Впервые за все дни, что я здесь, за окнами серо, ненастно. Включил радио. С нежностью слушал фрагменты Адана, кусочки Дриго… Как раз сегодня и вчера ночью ясно, подробно видел во сне балетную школу: будто держу журнал занятий и в одной графе значится аккомпаниатором на сегодня — «Евгений Александрович»… Потом видел Мариинский театр, спектакль «Спящей», кулисы, Лопухова, ложу дирекции, артистическую лестницу за кулисами… Еще не исчезнувшее ощущение сна, музыка Дриго — защемили, сжали болью сердце… а когда зазвучала «Серенада» из «Арлекинады», показалось: вот-вот развеется, исчезнет все окружающее, как сон, как химера, — и вот проснусь я от этого сна и окажусь в той давней, настоящей действительности — за кулисами театра; зазвучит «Серенада» въяве, увижу поющего Н.А. Большакова, услышу оркестр, приглушенный декорациями…
После завтрака сел переписал оставшиеся «нотатки» из блокнота в еженедельник.

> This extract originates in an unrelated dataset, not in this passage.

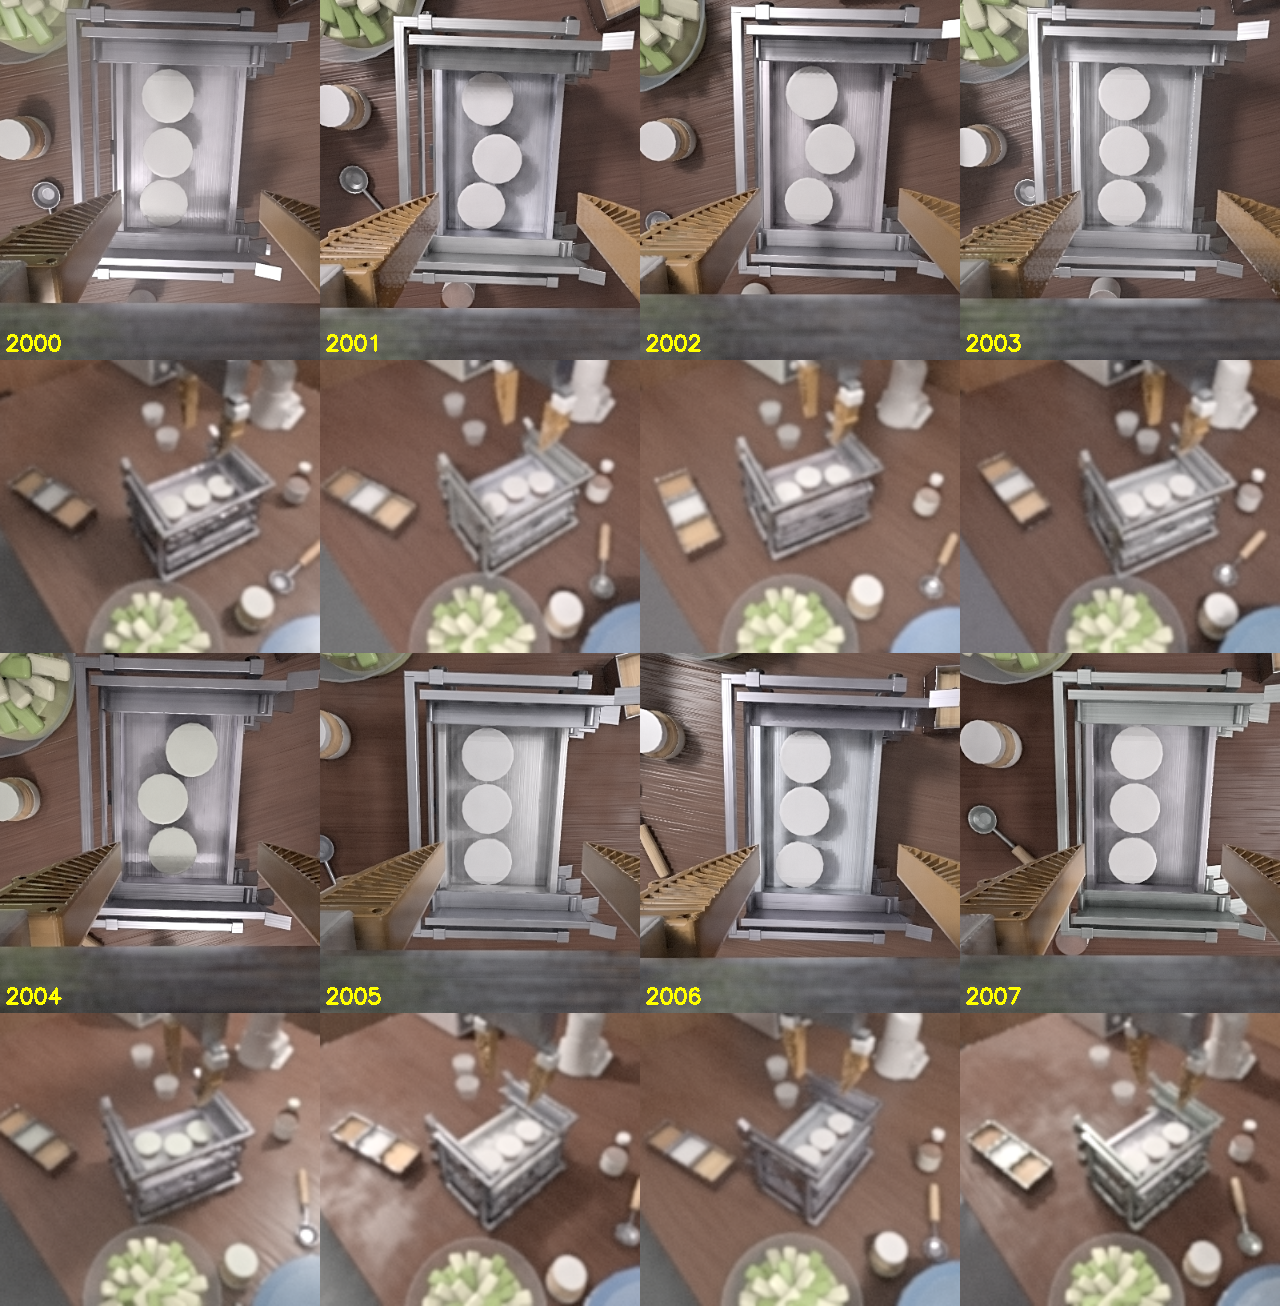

Выходить пока некуда; утром шел дождь, а сейчас летят косые снежные хлопья, дали помутнели, дует сильный западный ветер, мокро и неприятно. Но в комнатке моей тепло, потрескивает печка и светло от белого, снежного света. Сижу, читаю Спангенберга, слушаю, как за дверью копошится Маша, радуюсь покою и тишине. Так и просидел целый день дома. Только после обеда вышел промяться.
Дошел до леса за Загурским, заглянул на место, где лежат найденные вчера Островским остатки лося, кем-то убитого зимою: из-под снега вытаивает голова, шкура, желудок, в стороне лежит передняя нога… Часов в 5 проглянуло солнышко, показался клочок голубого неба, ветер стих, потеплело. Совсем близко от дома, в мелколесьи, забормотал обрадовавшийся солнышку тетерев. Но ненадолго: небо опять затянулось, стал побрызгивать мелкий дождик.